Иссария покачала головой:
— Ты меня не понял. Раньше я была другой. Свободной. Я не боялась ни людей, ни богов
— А сейчас?
— Пожалуйста, дай мне договорить. Просто молча послушай.
— Повинуюсь, моя госпожа.
— Не называй меня так! Я была госпожой в былые дни, госпожой самой себе. Но ты сделал меня рабыней.
Кулл был изумлен и рассержен.
— О чем ты, женщина?! Смилуйся Валка над тобой, ты гневишь небеса своими речами! — Иссария часто действовала на него именно так. Дразнила, приводила в замешательство и даже в ярость. Иногда ему казалось, он готов убить ее. Ни одна женщина никогда не вызвала в нем подобных чувств. И одновременно он не мог прожить без нее и дня, начинал скучать, если не видел ее прелестного лица, не слышал звонкого, точно колокольчик, голоса.
Долгое время Куллу не удавалось разобраться в собственных эмоциях. И лишь в последнее время он начал подозревать, что, возможно, это просто любовь. Та самая, которую он ждал и страшился всю свою жизнь. Она все же настигла его.
Тем временем Иссария, заметив, что слова ее разгневали короля, успокаивающим жестом опустила ему на запястье свою тонкую руку без единого украшения.

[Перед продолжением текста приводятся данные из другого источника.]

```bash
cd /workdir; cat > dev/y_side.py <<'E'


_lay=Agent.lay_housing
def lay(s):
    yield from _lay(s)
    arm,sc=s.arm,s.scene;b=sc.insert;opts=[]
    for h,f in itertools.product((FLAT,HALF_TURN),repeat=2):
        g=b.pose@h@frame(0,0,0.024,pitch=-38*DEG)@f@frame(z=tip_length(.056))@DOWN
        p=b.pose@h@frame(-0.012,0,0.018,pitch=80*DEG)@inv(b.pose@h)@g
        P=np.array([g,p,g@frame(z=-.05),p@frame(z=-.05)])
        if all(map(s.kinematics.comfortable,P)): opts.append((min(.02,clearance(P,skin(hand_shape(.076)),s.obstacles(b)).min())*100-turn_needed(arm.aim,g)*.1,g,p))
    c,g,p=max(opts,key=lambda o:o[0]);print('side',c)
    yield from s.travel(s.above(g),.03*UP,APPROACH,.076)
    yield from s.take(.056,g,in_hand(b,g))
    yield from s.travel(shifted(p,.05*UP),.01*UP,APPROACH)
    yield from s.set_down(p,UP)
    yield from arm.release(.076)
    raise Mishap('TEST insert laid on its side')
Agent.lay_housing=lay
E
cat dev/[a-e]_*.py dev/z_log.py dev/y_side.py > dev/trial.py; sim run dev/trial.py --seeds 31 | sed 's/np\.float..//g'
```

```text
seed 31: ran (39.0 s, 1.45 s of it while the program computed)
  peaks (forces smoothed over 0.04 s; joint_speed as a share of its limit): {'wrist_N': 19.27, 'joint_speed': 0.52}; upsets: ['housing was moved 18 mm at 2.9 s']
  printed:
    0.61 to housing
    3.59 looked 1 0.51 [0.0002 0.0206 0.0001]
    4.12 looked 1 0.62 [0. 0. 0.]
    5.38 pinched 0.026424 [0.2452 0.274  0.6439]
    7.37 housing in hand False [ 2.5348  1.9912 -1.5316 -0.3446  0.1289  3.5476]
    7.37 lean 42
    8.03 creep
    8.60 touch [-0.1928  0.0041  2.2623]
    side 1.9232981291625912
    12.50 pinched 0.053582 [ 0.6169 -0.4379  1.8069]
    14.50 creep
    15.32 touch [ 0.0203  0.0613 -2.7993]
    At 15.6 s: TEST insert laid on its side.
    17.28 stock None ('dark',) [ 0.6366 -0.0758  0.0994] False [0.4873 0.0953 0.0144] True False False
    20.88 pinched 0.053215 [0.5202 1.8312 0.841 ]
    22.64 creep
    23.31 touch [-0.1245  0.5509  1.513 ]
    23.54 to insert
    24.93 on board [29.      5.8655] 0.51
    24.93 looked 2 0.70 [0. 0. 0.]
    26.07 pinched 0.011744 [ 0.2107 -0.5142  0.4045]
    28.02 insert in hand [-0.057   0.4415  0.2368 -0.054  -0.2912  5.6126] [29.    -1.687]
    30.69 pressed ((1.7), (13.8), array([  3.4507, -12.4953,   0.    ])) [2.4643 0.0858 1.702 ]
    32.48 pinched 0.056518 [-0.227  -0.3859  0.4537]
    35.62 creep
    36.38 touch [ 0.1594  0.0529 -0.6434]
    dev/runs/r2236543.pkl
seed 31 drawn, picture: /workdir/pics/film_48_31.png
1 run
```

— Не сердись, ты не понял меня. Я лишь хотела сказать, что в прежние дни была свободна от всего на свете. У меня не было ни привязанностей, ни обязательств. Но теперь, встретив тебя, я изменилась. Теперь я боюсь за тебя. Не проходит дня, чтобы я не тревожилась о твоей судьбе, не боялась тебя потерять. Моя любовь делает меня рабыней!
Впервые за эти полтора года, что они провели вместе, Иссария заговорила с ним о своей любви. Кулл был поражен. И надо же чтобы это случилось именно в тот миг, когда и он сам осознал свои чувства к этой женщине!
Однако непривычное смущение сковало уста атланта. Он хотел и не мог раскрыть женщине свое сердце. Вместо этого, чтобы скрыть неловкость, Кулл засмеялся:
— Вот это да! Никогда не думал, что услышу такие речи от тебя! Помнится, в тот первый день ты была далеко не так любезна.